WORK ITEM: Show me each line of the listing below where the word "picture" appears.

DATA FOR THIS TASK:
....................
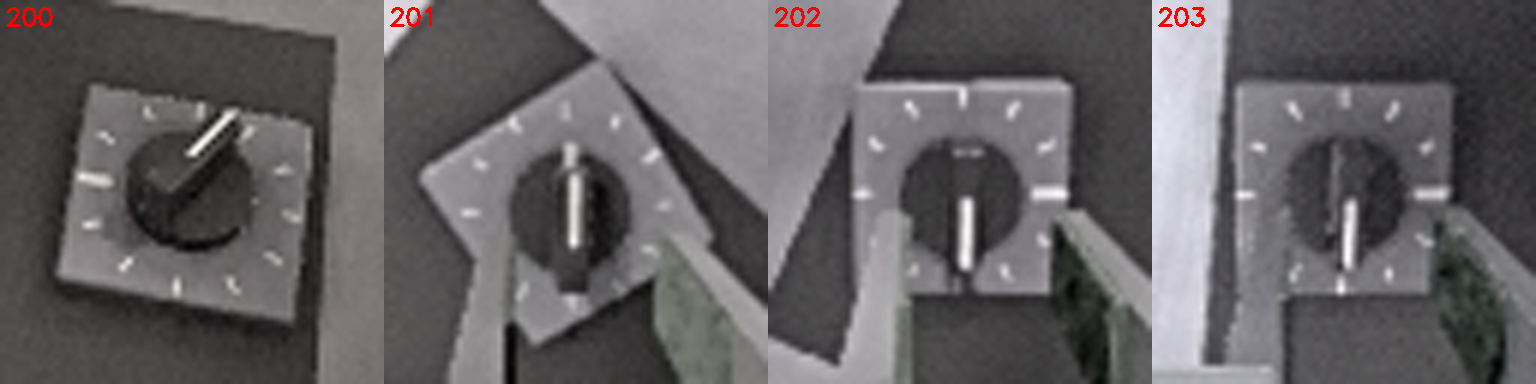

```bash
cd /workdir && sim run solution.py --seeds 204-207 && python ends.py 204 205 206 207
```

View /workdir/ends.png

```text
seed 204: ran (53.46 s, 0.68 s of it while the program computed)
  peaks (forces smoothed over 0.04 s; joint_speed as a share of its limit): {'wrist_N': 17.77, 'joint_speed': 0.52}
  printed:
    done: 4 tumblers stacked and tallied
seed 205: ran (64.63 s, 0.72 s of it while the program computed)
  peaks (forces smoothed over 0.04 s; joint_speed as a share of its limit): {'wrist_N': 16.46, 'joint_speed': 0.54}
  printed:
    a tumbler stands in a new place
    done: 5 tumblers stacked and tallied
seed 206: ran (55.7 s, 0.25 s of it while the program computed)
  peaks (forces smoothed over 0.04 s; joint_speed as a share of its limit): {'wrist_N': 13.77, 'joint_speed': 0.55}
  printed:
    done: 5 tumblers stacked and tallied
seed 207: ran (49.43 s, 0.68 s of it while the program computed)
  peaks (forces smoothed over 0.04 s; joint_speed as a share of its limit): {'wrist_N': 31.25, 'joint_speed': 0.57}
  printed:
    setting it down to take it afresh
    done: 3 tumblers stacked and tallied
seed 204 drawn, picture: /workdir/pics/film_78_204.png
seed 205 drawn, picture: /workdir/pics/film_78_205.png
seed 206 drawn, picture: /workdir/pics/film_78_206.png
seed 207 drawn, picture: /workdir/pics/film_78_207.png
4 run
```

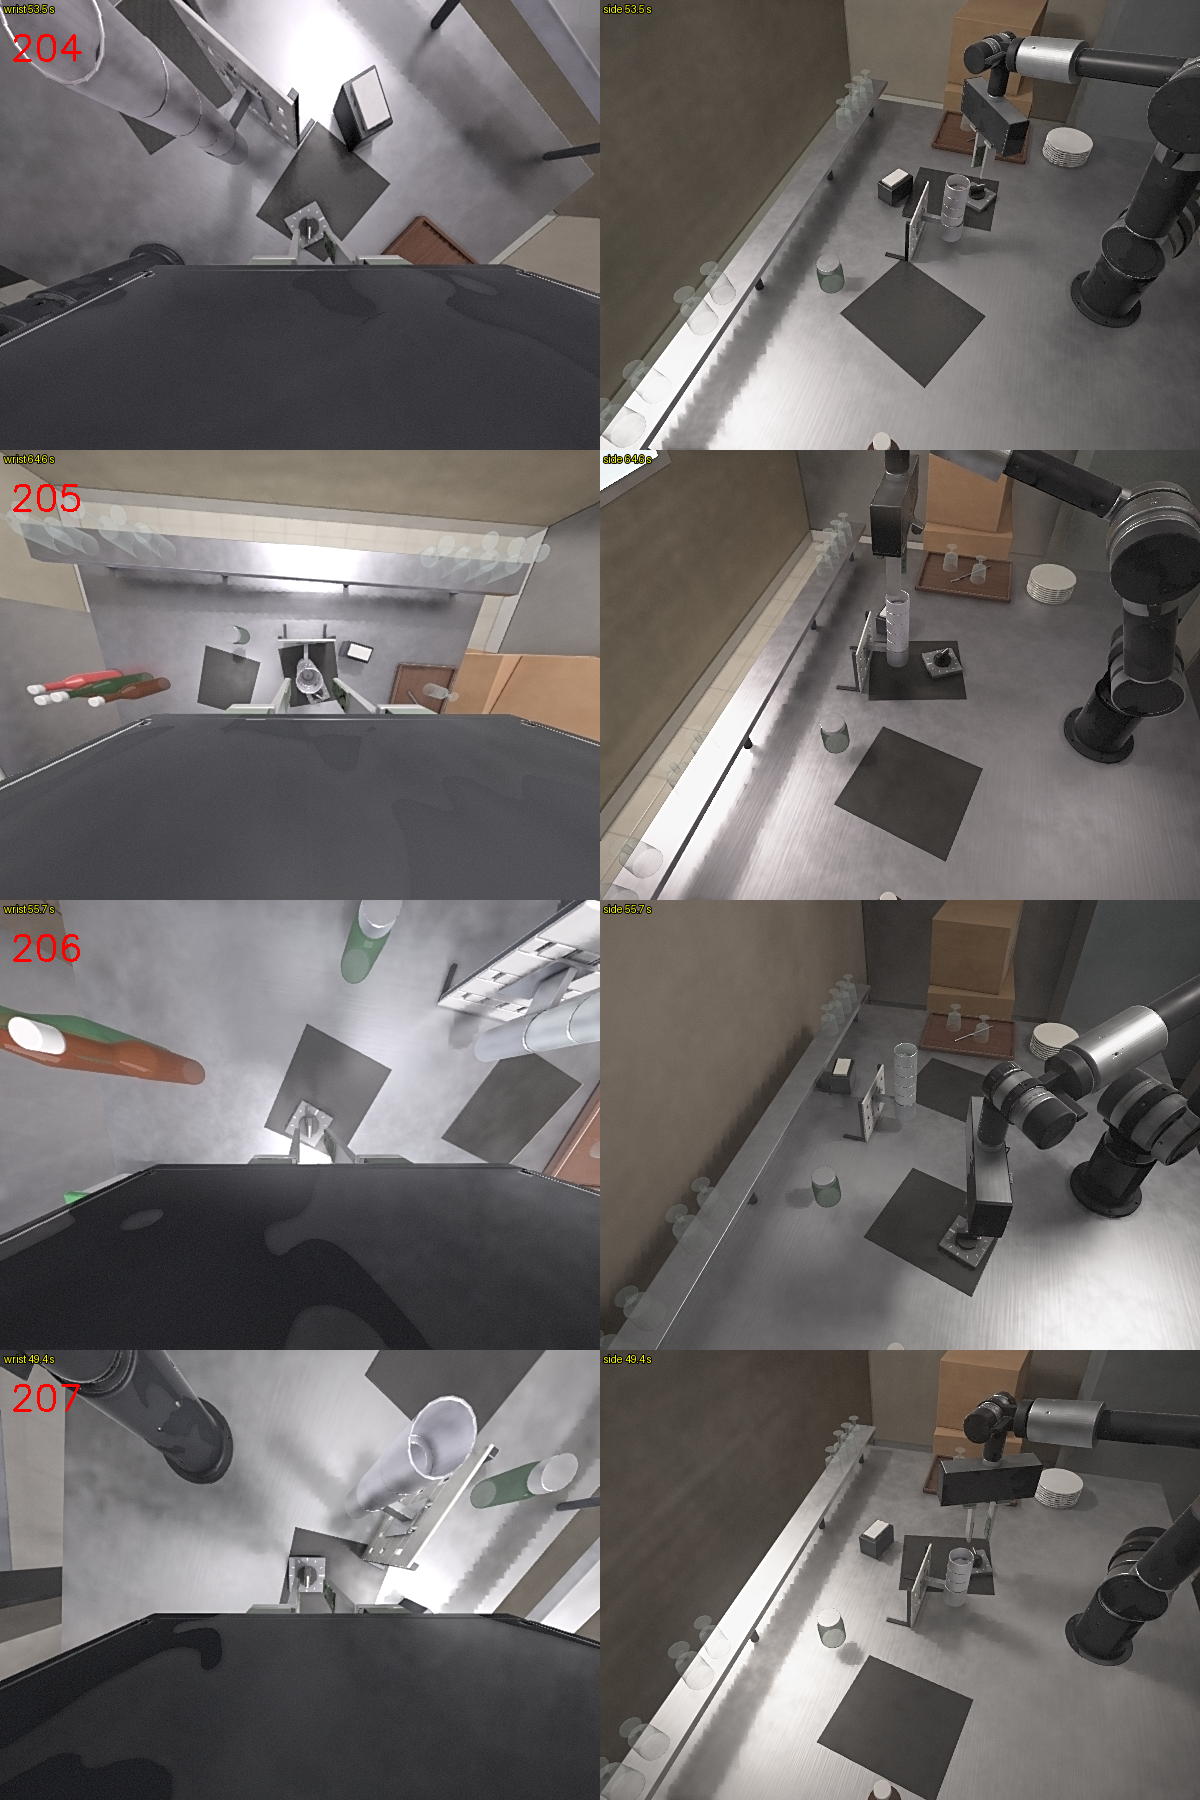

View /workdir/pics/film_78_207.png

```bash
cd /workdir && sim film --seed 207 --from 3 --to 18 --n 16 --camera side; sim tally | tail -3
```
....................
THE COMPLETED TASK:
seed 204 drawn, picture: /workdir/pics/film_78_204.png
seed 205 drawn, picture: /workdir/pics/film_78_205.png
seed 206 drawn, picture: /workdir/pics/film_78_206.png
seed 207 drawn, picture: /workdir/pics/film_78_207.png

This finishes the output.